I drive along the intracoastal waterway

trying to resketch Monday.

The gray-blue sheen, a reprieve from a day

trying to remember the timbre of her voice.

Her pitch, her beat, her comedy-watch laugh

between puckers of lemonade.

Hoping the summer open windows

will do the trick, a seagull-soft-soprano

distraction. Boats undeterred against the current,

swallowing up this Georgia afternoon ache.

Sarah Mackey Kirby is a Kentucky poet who lives in Louisville. Her poetry collection, The Taste of Your Music, was published by Impspired in 2021. Her work has appeared in Ploughshares, Chiron Review, Muddy River Poetry Review, and elsewhere. https://smkirby.com

From Inside the Dark Is Candy

I can hear the end of my life knocking around in a can.

It’s one of those old steel pull top jobs

where the painted label’s rusted away with the fizz.

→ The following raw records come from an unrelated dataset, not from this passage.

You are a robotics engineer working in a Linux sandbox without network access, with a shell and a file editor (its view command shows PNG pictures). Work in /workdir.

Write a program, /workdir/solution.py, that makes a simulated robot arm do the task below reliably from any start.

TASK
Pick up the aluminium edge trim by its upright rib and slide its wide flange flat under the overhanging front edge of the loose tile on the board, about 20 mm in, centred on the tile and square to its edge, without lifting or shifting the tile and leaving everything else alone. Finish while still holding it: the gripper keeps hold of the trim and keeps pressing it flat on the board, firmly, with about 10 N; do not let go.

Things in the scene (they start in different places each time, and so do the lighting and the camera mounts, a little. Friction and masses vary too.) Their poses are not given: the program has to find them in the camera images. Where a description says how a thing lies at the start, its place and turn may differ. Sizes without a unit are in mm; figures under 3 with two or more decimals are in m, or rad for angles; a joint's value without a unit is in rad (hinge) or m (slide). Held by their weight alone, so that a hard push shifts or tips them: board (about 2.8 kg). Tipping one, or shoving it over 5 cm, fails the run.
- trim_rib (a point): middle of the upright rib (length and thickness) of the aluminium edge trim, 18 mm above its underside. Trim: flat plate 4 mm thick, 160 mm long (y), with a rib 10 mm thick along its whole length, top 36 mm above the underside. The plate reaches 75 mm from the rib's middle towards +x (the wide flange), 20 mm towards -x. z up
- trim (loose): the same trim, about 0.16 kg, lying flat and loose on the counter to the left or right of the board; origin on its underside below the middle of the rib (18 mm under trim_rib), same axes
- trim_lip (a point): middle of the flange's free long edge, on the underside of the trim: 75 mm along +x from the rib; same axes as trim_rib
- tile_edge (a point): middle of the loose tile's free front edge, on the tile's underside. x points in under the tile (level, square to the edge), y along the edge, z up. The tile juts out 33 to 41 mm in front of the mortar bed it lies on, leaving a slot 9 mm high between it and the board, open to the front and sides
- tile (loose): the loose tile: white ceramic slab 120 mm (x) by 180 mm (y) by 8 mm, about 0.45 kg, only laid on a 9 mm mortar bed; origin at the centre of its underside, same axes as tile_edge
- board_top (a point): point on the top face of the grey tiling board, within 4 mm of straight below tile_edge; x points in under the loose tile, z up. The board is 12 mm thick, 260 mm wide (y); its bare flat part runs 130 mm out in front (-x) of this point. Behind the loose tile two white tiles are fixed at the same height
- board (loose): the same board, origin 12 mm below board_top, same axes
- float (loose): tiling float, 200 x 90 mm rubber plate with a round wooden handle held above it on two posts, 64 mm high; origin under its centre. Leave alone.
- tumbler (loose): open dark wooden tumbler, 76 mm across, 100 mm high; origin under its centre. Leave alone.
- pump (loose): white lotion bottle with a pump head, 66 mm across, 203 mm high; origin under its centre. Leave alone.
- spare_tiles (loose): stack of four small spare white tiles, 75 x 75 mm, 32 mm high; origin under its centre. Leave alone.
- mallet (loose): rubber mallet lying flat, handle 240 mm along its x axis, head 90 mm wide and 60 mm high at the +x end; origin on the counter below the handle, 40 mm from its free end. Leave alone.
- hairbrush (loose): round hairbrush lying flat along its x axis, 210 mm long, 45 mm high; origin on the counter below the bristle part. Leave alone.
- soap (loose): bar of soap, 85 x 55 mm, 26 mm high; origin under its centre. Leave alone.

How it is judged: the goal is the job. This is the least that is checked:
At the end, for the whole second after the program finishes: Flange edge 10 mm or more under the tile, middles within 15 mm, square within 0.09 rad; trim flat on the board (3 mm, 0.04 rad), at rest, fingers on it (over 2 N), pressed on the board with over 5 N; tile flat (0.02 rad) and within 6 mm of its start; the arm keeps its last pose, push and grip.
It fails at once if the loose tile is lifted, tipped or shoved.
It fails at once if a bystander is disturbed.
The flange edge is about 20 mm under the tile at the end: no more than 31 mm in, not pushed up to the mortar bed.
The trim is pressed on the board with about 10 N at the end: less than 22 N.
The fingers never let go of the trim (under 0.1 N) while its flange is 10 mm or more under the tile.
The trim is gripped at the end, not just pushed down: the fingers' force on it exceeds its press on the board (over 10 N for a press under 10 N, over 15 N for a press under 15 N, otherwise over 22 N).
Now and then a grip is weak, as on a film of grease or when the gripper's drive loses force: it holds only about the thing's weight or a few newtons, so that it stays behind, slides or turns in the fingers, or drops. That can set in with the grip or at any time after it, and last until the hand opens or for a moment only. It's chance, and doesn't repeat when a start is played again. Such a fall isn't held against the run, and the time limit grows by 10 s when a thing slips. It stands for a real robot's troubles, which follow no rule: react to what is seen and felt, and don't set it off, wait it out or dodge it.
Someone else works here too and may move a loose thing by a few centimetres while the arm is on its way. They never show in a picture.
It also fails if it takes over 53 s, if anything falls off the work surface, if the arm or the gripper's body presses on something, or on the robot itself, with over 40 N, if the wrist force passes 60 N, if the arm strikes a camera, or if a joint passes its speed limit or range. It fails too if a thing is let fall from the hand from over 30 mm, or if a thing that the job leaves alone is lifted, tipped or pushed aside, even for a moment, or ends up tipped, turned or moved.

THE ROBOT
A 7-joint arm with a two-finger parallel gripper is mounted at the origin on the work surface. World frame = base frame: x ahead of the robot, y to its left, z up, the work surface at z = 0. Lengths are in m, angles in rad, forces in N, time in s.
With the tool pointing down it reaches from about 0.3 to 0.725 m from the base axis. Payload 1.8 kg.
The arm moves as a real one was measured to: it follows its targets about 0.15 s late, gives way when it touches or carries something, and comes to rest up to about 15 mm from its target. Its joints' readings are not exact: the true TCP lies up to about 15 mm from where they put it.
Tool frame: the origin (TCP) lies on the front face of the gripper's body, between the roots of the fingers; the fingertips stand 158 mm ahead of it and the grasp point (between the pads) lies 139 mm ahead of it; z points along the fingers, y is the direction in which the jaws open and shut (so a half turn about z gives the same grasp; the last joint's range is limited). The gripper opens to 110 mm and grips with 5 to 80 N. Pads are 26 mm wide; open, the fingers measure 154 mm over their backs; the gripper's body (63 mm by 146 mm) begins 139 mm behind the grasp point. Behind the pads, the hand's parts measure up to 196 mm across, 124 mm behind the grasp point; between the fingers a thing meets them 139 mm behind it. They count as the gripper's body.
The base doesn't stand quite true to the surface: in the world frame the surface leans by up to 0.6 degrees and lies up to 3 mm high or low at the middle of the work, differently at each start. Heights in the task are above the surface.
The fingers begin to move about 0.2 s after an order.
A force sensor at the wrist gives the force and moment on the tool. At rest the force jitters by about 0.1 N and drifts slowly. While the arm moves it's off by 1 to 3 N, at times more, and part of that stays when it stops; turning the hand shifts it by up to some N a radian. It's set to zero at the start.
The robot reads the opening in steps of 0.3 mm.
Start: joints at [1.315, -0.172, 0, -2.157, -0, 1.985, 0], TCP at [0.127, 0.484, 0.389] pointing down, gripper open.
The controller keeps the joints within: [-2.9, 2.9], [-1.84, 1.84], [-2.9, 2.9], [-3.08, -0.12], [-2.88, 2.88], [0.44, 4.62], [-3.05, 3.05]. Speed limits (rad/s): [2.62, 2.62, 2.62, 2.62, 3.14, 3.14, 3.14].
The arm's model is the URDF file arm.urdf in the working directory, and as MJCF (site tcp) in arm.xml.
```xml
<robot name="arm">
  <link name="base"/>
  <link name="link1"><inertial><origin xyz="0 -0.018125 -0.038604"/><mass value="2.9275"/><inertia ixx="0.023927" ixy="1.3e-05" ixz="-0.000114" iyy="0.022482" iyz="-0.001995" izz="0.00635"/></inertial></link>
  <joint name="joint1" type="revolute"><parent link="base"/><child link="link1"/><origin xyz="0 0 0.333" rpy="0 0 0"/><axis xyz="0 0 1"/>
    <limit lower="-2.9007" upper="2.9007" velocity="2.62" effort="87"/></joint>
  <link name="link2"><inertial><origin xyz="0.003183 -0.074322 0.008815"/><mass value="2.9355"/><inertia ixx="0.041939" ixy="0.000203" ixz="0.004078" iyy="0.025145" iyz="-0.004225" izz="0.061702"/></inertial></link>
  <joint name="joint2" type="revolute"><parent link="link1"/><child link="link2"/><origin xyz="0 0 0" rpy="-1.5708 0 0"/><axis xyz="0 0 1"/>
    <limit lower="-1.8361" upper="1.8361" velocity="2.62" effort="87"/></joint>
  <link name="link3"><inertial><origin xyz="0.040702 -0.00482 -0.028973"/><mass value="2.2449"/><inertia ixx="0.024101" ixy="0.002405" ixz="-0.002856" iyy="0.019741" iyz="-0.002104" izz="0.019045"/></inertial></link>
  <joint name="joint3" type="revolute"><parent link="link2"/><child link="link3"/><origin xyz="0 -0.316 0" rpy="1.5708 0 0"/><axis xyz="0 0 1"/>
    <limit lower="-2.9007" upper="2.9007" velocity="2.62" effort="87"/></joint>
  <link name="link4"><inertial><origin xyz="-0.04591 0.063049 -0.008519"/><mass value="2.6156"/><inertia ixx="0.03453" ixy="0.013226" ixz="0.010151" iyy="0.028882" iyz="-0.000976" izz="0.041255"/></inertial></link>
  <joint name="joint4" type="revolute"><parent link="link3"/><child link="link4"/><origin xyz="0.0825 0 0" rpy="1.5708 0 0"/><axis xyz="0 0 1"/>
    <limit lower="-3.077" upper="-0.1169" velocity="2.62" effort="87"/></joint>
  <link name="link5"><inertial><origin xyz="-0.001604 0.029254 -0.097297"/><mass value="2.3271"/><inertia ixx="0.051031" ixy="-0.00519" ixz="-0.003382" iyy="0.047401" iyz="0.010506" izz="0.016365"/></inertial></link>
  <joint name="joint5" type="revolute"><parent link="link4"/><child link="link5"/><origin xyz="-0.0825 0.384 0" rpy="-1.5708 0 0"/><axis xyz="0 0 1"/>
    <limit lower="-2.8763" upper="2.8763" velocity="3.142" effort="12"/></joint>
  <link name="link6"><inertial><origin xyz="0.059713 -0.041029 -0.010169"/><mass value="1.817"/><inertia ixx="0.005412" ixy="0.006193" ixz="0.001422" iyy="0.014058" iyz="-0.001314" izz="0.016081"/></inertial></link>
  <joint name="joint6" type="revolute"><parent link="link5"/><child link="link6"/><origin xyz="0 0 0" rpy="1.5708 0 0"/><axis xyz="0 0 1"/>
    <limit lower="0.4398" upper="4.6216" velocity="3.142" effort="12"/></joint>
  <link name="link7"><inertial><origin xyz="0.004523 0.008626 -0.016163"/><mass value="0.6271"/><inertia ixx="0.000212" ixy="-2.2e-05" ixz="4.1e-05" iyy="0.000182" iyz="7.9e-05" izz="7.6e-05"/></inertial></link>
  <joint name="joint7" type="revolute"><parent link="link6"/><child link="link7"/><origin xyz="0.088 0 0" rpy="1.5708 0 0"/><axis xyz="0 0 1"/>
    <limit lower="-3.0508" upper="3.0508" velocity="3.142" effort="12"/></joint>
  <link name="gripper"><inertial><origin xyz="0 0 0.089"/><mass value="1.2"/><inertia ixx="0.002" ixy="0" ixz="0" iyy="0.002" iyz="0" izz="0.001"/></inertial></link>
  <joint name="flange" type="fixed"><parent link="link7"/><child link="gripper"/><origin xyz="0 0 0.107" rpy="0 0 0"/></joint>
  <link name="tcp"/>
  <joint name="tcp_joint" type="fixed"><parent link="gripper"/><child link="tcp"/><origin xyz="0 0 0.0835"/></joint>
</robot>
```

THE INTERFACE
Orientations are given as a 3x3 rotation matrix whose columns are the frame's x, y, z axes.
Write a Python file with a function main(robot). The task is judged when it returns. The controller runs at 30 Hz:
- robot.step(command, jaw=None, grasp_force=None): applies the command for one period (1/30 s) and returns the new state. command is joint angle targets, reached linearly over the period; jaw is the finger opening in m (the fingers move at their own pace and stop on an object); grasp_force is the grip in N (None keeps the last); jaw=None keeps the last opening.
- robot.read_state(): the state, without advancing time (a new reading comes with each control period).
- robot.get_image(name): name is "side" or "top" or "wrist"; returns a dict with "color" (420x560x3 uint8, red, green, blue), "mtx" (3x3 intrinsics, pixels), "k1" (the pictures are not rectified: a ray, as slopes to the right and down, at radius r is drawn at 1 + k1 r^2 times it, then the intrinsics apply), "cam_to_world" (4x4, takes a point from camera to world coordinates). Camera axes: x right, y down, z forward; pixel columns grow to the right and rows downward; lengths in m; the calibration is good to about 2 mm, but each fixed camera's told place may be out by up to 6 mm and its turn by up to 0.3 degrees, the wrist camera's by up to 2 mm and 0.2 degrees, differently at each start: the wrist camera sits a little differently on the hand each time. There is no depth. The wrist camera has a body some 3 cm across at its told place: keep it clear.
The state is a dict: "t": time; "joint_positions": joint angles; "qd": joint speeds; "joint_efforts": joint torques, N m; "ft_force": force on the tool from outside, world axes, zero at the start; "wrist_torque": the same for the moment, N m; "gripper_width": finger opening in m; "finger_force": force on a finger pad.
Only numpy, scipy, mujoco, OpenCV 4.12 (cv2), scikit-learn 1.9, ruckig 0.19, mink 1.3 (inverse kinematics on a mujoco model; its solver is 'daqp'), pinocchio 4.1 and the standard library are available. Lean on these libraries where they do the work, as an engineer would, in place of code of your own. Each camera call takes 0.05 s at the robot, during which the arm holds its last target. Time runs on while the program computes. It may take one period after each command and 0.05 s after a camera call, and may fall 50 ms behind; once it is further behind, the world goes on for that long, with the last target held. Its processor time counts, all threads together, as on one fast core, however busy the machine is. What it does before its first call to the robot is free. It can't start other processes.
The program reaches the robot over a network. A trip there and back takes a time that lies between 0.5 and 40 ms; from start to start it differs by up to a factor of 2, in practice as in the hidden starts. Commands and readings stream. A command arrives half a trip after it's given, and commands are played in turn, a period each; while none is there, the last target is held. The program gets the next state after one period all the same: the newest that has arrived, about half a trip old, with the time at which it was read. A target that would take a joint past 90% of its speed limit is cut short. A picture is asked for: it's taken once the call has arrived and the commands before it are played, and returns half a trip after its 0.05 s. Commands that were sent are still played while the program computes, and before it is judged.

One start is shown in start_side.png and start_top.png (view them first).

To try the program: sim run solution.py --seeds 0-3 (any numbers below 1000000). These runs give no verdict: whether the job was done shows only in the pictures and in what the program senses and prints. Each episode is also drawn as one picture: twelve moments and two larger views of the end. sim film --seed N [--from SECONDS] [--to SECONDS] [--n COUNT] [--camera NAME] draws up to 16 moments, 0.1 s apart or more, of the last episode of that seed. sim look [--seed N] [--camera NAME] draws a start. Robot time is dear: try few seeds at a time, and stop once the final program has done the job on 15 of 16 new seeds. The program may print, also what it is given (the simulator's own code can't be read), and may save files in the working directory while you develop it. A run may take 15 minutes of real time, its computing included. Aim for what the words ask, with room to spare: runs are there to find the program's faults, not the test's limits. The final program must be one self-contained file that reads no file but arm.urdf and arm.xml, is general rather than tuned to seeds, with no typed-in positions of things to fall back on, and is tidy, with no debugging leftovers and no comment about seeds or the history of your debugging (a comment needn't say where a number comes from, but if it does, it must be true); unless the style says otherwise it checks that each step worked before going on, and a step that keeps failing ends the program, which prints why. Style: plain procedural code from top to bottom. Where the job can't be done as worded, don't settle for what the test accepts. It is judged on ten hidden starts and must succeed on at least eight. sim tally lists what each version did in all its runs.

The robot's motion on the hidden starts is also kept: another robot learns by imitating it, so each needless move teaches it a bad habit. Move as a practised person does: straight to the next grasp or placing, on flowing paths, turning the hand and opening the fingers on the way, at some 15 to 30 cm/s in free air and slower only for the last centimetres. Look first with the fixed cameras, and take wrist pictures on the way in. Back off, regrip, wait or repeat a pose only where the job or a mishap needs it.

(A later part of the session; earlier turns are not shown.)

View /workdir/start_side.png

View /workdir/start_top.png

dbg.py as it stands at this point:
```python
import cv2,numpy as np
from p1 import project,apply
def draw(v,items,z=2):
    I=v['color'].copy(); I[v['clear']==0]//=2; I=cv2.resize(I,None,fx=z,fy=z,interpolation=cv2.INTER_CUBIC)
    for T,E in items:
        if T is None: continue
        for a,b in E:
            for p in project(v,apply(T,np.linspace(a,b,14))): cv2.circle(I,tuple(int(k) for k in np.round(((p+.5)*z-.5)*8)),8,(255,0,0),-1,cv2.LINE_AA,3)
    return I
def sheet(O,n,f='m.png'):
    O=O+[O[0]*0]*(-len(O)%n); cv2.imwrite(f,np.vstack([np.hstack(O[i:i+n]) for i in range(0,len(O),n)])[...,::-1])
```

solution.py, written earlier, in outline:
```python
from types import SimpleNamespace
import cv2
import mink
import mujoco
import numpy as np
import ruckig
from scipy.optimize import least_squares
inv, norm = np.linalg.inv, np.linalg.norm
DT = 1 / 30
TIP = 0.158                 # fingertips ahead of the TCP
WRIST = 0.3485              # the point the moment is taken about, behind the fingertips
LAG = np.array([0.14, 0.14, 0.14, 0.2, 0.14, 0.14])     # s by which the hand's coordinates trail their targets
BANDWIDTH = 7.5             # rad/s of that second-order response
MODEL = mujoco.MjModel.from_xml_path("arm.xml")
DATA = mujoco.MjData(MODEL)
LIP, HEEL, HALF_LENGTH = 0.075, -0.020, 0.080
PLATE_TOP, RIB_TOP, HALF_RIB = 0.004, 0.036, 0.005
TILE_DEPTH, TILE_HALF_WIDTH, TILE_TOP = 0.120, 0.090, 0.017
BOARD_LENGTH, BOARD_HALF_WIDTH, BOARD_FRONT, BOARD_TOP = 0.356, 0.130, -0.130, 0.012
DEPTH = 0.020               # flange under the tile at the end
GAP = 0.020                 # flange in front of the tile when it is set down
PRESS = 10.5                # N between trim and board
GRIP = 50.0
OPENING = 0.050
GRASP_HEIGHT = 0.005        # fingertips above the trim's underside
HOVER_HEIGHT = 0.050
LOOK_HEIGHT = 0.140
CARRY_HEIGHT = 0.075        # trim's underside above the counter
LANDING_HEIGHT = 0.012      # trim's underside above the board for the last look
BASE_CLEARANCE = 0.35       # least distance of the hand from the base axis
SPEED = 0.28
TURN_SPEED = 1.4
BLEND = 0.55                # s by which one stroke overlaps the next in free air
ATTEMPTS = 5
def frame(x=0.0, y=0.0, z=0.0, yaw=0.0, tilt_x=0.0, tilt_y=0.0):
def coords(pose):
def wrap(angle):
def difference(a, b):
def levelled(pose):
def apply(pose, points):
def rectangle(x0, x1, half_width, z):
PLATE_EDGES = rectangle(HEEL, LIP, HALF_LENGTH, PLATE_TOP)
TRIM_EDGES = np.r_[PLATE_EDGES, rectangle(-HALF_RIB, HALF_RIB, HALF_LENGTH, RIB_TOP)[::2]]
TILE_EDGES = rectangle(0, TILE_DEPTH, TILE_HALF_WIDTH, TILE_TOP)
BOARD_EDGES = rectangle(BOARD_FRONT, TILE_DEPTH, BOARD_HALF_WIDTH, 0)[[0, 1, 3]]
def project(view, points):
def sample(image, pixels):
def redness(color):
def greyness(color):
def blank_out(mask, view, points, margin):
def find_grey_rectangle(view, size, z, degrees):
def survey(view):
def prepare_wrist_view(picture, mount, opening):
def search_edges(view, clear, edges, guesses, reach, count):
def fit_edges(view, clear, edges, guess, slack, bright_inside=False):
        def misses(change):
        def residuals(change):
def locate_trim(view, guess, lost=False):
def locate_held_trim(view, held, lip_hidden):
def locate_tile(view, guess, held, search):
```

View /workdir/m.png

I’ve moved dozens of times,

twice to foreign lands,

and simply forgot I’d been carrying it with me.

The insistent clatter from inside the dark is self-evident.

I pull the seat cushions and telephone directories

from off my head, stomp to the shelf,

yank at the pull tab.

A rock the size of a hard peppermint candy

grandma kept in a bowl near her armchair.

At first I’m afraid to touch it,

but then I can’t keep my mitts off it.

Unbearably hot and bitterly cold,

I toss it from palm to palm.

My neighbor doesn’t know what to make of it.

She shakes it vigorously then holds it in front of the window.

She drops it in a glass of milk.

She has a book on alchemy and a magnifying glass.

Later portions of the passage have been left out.